Engineered miniature CRISPR-Cas system for mammalian genome regulation and editing
Xu et. al developed a miniature CRISPR system for genome engineering via protein and guide RNA engineering. Whereas the natural Cas12f does not function in mammalian cells, engineered Cas12f mutants, named CasMINI, show comparable activities with Cas12a for efficient gene activation. CasMINI also enables robust gene editing and base editing.

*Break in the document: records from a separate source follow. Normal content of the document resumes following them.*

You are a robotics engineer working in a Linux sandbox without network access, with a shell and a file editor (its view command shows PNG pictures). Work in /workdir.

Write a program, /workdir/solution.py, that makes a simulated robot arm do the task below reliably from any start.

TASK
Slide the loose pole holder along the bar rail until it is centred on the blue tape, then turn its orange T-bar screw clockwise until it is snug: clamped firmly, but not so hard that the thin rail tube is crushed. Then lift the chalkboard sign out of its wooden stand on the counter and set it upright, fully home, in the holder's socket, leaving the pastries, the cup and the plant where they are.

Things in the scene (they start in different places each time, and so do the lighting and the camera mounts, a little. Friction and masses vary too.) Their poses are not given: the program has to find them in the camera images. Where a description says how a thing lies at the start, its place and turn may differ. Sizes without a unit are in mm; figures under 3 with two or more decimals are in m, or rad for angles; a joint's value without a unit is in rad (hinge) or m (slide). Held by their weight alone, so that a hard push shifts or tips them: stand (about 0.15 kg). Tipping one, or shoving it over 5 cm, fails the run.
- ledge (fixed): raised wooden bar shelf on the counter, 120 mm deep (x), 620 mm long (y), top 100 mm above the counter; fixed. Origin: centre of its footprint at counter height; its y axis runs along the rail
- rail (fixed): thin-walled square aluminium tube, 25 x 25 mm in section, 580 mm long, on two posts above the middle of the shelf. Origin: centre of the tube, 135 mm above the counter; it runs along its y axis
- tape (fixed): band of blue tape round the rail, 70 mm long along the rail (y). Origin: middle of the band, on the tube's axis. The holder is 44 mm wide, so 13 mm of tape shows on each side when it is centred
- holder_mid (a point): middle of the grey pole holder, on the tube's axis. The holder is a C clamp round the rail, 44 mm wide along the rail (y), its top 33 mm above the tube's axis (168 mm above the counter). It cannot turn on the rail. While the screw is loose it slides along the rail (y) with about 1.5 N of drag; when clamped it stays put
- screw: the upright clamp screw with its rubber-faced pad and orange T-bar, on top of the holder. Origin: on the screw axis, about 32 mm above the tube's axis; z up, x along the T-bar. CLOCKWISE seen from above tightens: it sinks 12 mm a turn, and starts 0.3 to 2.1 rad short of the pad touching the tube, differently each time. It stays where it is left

- Protein and RNA engineering enable Cas12f to function robustly in mammalian cells
- The engineered CasMINI is compact and less than half the size of Cas9 and Cas12a
- CasMINI is efficient and specific for gene activation and is comparable with Cas12a
- CasMINI is versatile and allows robust genome editing and base editing
Compact and versatile CRISPR-Cas systems will enable genome engineering applications through high-efficiency delivery in a wide variety of contexts. Here, we create an efficient miniature Cas system (CasMINI) engineered from the type V-F Cas12f (Cas14) system by guide RNA and protein engineering, which is less than half the size of currently used CRISPR systems (Cas9 or Cas12a). We demonstrate that CasMINI can drive high levels of gene activation (up to thousands-fold increases), while the natural Cas12f system fails to function in mammalian cells. We show that the CasMINI system has comparable activities to Cas12a for gene activation, is highly specific, and allows robust base editing and gene editing. We expect that CasMINI can be broadly useful for cell engineering and gene therapy applications ex vivo and in vivo.